Thursday, March 10, 2011

tomorrow

tomorrow, is big. real big.
today was good, real good.( minus the whole coughing, sneezing, fever thing)
tomorrow is big.
the biggest.
tomorrow might be good, no great.
tomorrow might be bad, real sad.
tomorrow is big.
real big.
big is what tomorrow is.

Friday, January 7, 2011

goodbye and hello

i wanted to write a post about what last year meant for me but it find the task challenging, daunting, overwhelming. i know the happy things with such clarity but everything else is a mix of complicated feelings, you see i spent most of last year treading water, holding my breath whether it was fearing that the animals would get sick or that my marriage would end. I lost many things last year once again but i also lost thing things i need too.
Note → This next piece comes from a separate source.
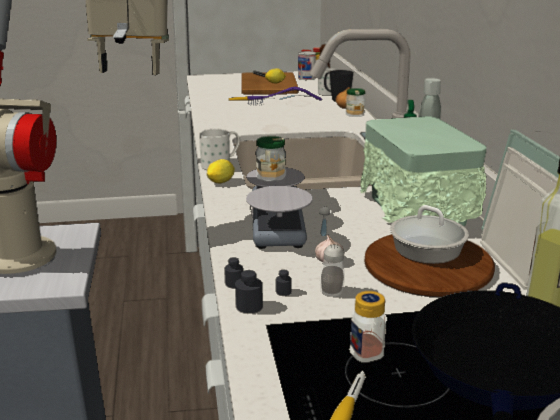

all i know is this year has to be bigger because i will work to make it that way. i do not want to be bigger  though:) i spoke of wanting to be a mama and maybe that will come true but first i have to understand what kind of wife i am and what kind of husband he is and if he still loves me, it easy to say i love you once you said a million times what is hard d to say is i no longer do but this hoping i will hear it a million times more before my heart stops beating. so now i take a deep breath and start to formulate a plan, i will begin to sculpt my mind and body take deep breaths, rest my back against something and live a good life.